The Contribution to the Health Sector
The de Soysas made a pioneering contribution towards the development of the health sector of the country. Most notable perhaps was the contribution towards infant-maternal care and the measures introduced to curb infant mortality.
The De Soysa Maternity Hospital was established as the Lying-In-Home in 1879. It is the oldest Maternity Home to have been gifted in Asia, a year after the first one that was built by the British Colonial Government in India and a year before another endowed by an Indian Maharaja.
Interestingly, one of the five original buildings had been a childhood home of Charles Henry de Soysa, the founder.
His ambition of treating both the native and European expectant mothers and babies together had been initially resisted by the hospital authorities, but was subsequently adopted.

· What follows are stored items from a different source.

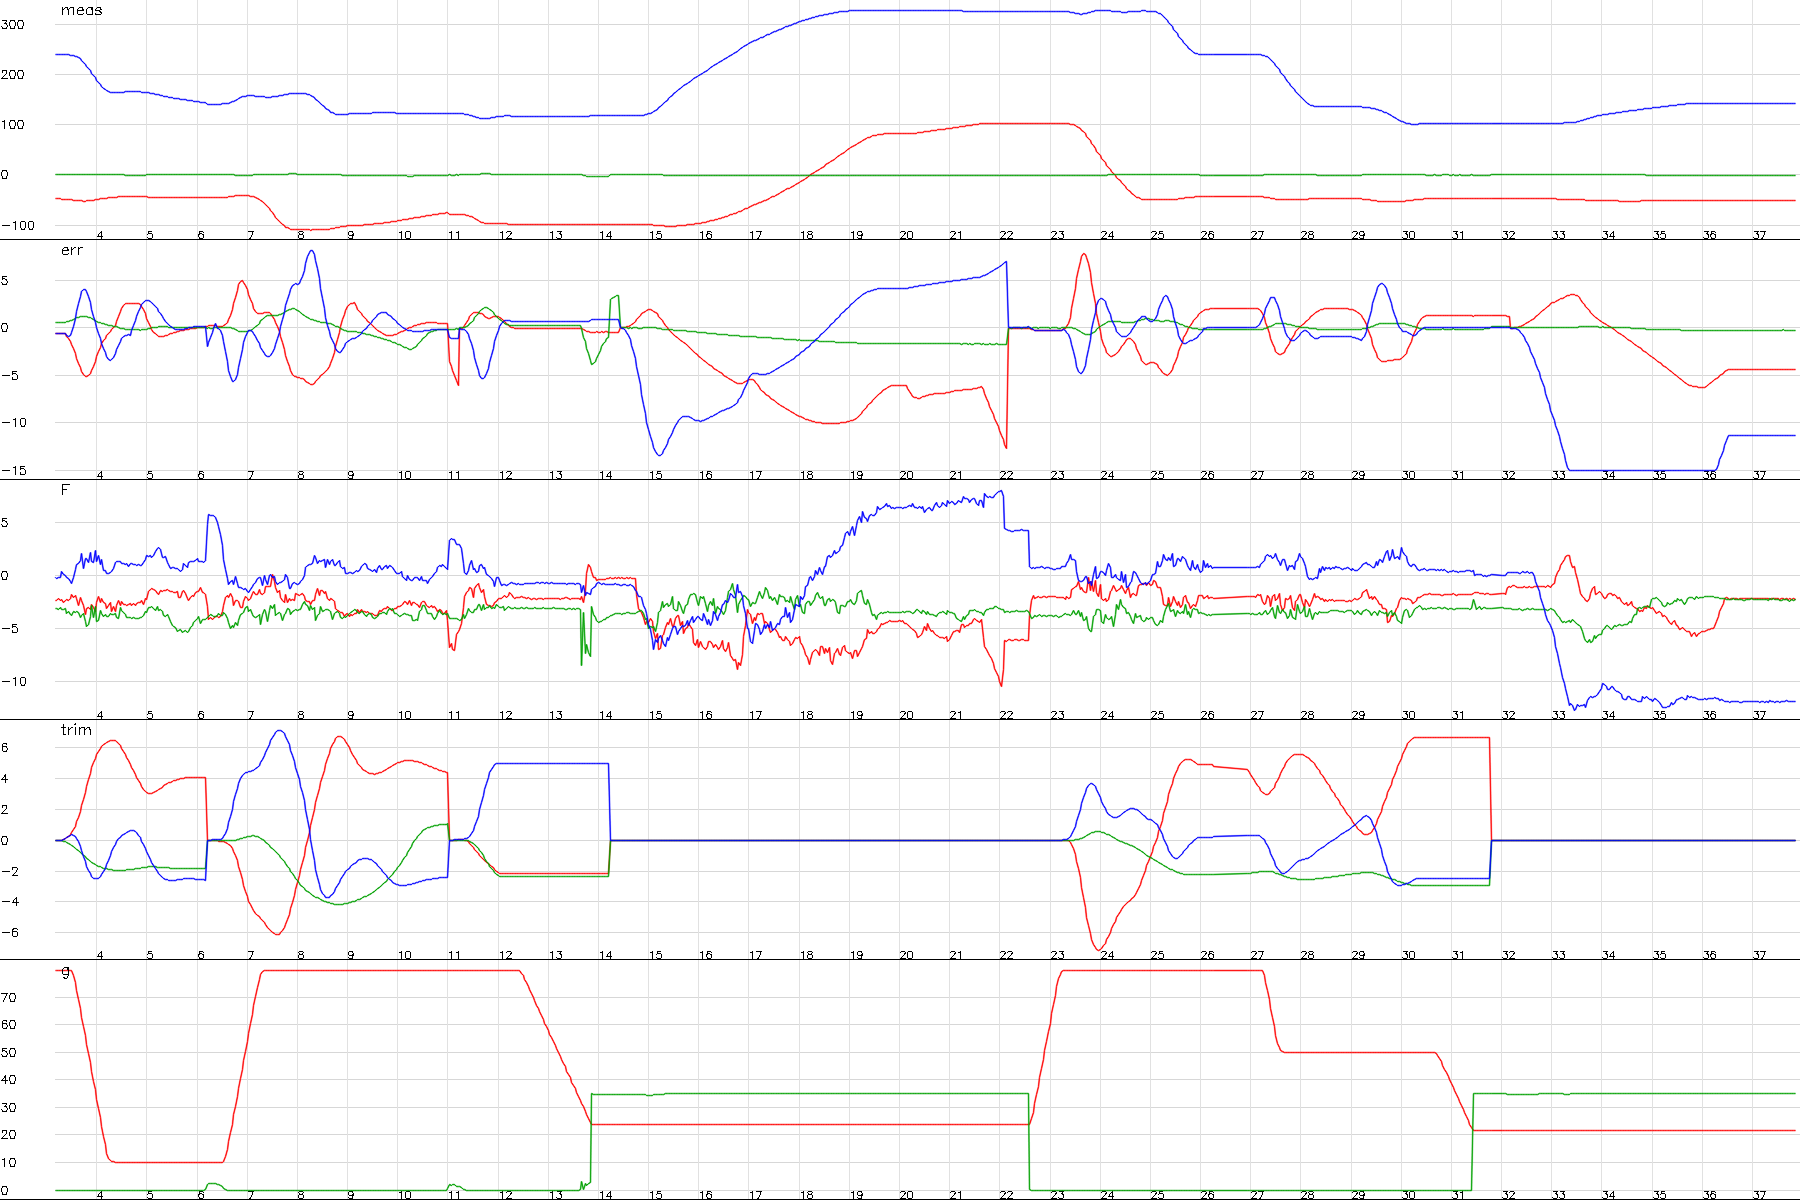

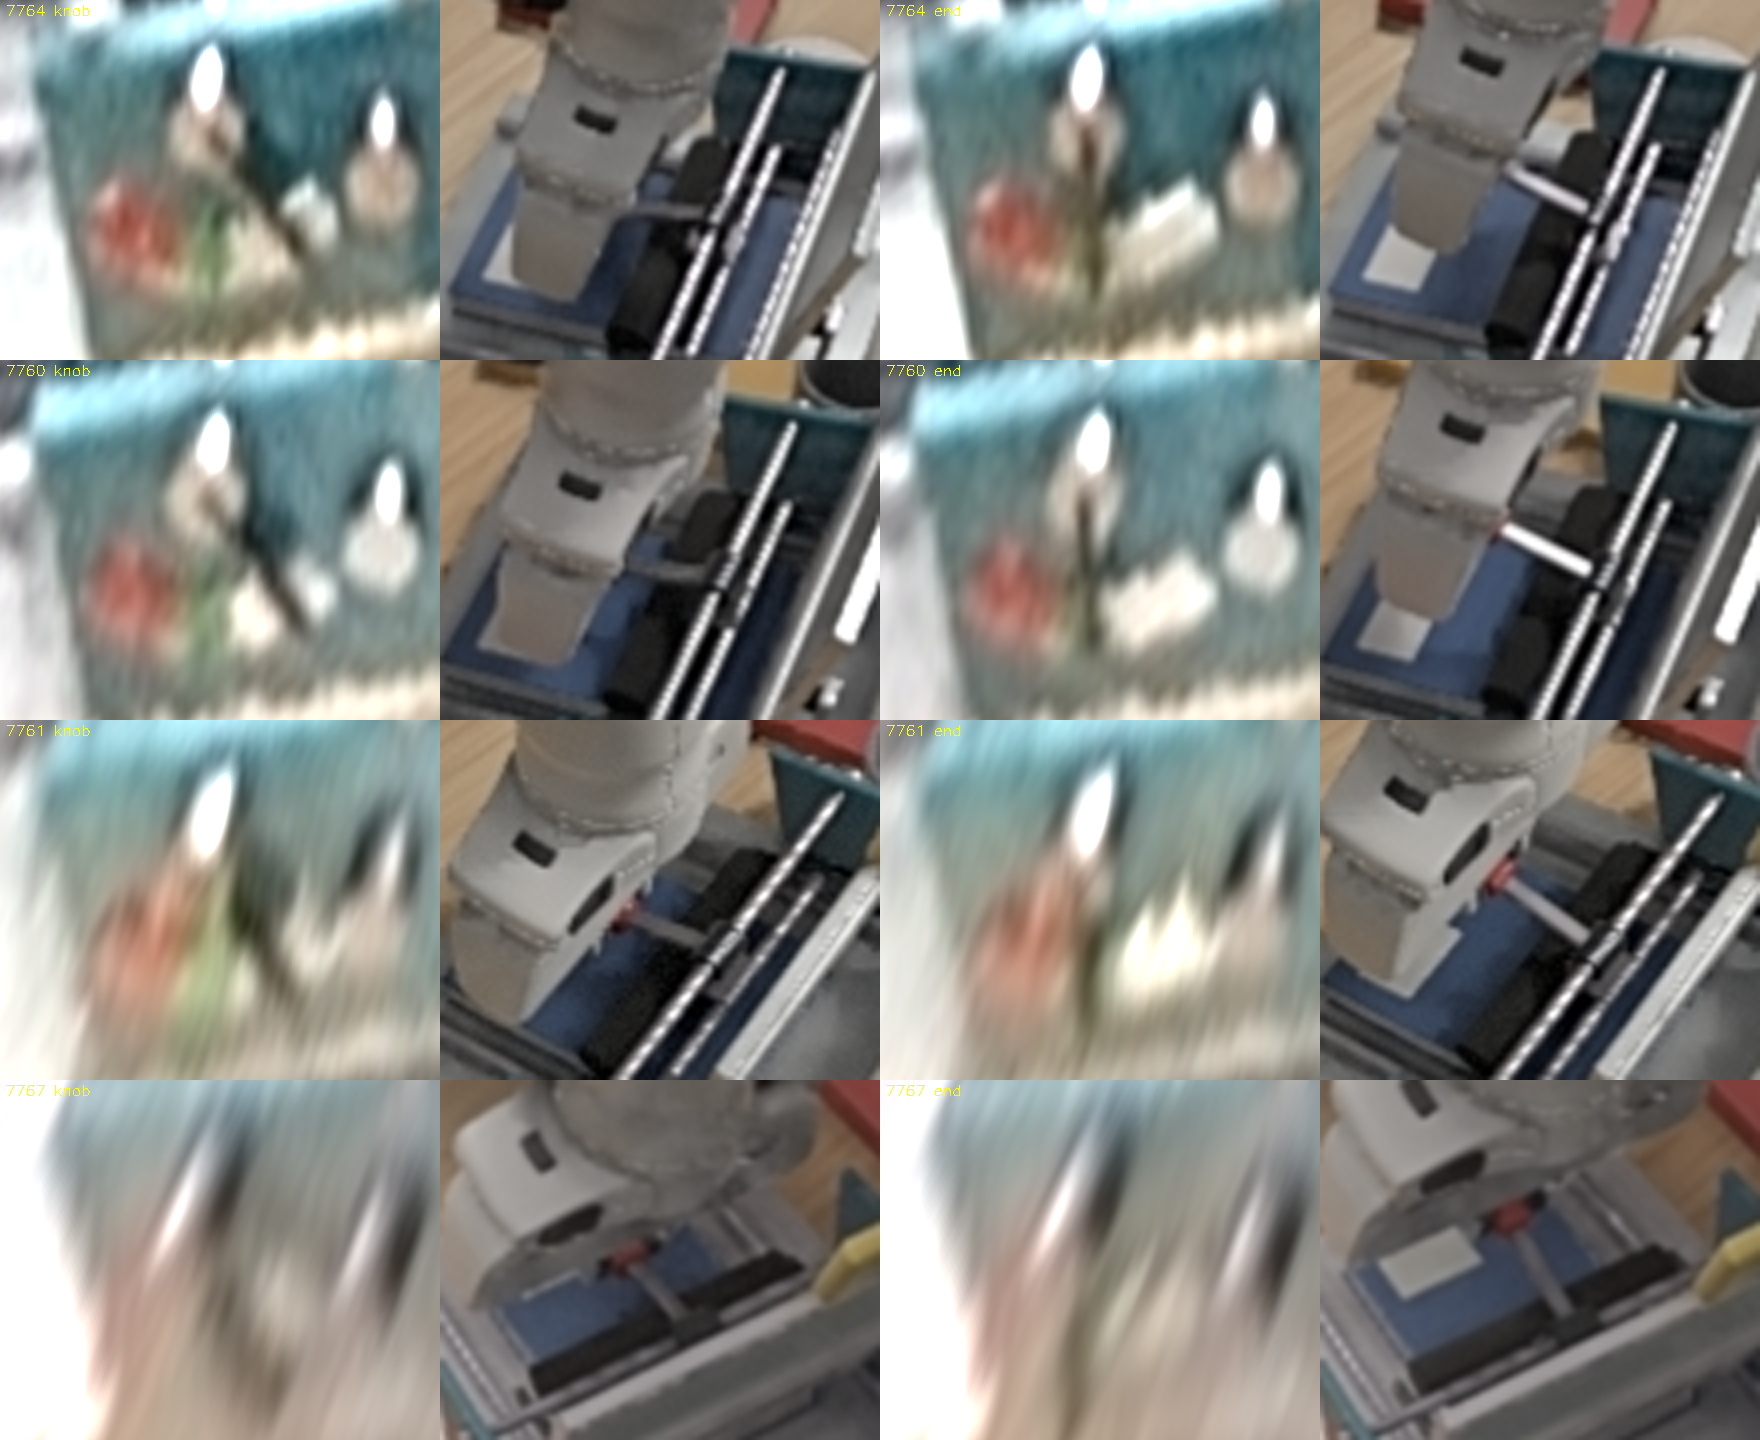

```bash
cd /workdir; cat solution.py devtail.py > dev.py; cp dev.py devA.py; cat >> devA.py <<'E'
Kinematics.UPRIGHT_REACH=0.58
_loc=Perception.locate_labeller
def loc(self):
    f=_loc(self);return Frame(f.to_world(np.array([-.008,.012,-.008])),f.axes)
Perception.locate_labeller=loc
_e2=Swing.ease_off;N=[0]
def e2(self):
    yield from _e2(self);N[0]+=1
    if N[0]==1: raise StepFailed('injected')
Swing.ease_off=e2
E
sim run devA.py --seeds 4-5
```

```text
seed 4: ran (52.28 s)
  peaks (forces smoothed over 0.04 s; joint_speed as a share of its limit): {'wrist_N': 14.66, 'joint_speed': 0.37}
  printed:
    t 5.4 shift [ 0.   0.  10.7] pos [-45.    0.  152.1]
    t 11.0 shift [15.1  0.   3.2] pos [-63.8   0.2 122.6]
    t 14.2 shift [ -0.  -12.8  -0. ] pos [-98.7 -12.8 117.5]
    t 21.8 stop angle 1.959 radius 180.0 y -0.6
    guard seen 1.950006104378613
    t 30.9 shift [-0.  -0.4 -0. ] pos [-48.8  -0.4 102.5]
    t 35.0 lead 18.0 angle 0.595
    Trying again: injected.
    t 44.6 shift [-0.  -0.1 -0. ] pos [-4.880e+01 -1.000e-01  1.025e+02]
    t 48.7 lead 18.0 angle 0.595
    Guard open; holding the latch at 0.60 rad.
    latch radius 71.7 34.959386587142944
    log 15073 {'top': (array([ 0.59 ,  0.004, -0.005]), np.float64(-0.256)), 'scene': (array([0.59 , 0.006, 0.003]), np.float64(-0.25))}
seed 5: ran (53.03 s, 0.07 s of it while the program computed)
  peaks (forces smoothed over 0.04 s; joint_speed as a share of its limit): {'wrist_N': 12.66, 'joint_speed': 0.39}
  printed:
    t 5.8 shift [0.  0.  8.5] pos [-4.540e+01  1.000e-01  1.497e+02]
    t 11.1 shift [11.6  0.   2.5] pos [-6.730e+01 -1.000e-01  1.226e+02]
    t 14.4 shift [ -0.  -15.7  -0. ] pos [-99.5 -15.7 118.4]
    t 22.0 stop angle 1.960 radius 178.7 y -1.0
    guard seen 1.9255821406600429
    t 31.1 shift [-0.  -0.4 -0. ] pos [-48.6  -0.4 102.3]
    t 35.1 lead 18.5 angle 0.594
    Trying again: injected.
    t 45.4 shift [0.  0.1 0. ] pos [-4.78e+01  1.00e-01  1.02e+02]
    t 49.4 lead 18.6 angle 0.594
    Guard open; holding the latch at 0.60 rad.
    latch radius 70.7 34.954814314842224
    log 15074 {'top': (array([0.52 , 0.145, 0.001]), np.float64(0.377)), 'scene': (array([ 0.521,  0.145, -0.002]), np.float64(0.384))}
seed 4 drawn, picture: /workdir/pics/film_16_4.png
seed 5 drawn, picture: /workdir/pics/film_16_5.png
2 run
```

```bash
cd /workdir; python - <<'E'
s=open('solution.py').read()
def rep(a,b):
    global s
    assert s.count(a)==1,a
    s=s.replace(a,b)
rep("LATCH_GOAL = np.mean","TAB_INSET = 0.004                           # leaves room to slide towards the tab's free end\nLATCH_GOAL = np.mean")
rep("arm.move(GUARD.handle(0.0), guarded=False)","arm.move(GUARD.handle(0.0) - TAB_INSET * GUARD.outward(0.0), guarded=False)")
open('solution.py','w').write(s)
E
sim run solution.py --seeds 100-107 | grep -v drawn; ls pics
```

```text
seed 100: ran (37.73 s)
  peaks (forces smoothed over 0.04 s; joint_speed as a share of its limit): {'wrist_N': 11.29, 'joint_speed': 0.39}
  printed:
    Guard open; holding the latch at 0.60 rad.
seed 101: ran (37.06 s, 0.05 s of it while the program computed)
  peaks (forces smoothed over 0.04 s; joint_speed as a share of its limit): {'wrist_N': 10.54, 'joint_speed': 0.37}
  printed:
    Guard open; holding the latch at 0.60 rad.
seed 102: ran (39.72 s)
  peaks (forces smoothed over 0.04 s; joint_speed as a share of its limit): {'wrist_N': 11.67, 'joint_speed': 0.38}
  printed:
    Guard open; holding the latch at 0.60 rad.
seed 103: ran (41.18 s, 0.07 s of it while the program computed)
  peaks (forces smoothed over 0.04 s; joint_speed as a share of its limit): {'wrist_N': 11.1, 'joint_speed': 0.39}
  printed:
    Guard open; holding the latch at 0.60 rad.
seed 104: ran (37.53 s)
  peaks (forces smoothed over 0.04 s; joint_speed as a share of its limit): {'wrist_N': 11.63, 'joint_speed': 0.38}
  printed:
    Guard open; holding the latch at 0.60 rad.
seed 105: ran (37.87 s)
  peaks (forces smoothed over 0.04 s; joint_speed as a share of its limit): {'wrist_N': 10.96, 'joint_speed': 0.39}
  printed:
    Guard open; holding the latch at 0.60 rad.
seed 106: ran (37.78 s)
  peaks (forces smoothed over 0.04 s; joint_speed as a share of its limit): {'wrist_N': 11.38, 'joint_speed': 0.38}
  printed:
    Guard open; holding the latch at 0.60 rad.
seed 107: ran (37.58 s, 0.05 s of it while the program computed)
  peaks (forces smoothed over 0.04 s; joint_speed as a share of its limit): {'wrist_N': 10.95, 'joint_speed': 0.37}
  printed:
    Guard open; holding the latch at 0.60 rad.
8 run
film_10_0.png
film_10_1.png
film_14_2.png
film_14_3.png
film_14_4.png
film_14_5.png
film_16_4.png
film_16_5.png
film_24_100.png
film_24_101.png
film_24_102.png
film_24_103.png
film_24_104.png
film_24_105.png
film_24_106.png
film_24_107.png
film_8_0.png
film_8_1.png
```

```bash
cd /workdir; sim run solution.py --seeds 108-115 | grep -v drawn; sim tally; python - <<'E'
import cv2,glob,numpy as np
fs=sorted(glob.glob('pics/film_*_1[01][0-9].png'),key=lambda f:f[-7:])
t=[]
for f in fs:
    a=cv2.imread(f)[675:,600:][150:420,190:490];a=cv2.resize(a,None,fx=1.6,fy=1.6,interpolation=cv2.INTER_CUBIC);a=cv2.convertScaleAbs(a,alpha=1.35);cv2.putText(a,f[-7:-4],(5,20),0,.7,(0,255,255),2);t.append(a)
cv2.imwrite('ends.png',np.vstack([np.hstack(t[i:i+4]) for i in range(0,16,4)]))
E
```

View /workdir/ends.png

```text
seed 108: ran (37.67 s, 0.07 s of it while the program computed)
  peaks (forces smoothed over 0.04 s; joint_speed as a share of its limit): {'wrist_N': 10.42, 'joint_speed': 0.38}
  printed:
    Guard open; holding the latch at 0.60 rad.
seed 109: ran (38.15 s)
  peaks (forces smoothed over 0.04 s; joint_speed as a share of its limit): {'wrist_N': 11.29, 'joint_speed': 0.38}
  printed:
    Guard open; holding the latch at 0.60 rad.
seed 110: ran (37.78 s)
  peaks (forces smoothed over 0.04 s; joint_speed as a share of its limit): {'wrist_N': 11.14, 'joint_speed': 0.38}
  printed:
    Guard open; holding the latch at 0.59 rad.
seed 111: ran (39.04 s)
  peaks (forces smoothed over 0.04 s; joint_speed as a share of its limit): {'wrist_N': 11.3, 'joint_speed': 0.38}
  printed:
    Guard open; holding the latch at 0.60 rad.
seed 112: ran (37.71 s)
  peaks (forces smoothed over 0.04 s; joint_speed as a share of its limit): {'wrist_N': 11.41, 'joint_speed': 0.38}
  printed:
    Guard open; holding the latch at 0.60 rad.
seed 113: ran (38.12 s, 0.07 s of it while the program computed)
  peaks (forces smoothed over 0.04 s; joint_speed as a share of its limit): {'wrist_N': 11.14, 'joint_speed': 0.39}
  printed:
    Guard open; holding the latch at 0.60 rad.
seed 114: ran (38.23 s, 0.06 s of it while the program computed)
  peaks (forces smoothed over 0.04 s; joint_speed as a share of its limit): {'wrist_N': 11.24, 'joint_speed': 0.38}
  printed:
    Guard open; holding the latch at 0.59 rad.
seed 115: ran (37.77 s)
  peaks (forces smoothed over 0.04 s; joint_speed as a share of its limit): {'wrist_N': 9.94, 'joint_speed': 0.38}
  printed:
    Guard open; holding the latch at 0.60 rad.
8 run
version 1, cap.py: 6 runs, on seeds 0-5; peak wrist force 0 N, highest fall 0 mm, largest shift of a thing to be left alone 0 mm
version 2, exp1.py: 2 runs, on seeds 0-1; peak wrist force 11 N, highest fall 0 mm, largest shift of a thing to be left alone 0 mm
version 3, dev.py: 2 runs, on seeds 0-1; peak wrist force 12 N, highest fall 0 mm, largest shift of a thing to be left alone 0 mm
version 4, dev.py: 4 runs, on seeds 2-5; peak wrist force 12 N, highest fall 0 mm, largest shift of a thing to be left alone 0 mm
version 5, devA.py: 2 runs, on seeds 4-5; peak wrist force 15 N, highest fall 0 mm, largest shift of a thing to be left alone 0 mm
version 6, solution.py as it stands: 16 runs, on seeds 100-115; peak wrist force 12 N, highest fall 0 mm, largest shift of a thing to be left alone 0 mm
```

The Country's infant-maternal health care record has been one of the best in Asia, if not the world.
Nearly half a century earlier, in the 1830's, Charles Henry de Soysa's father, the Ayurveda physician Jeronis de Soysa built up a reputation for treating immigrant Tamil labourers during the early years of the Ceylon coffee industry, when access to such medical care was largely unavailable. Much has been written about the plight of these labourung classes, with respect to their working conditions, social conditions placed upon them by society (both traditional and plantation) and the susceptibility to epidemics. The amount of lives saved by the physician is a matter known perhaps only to the Gods.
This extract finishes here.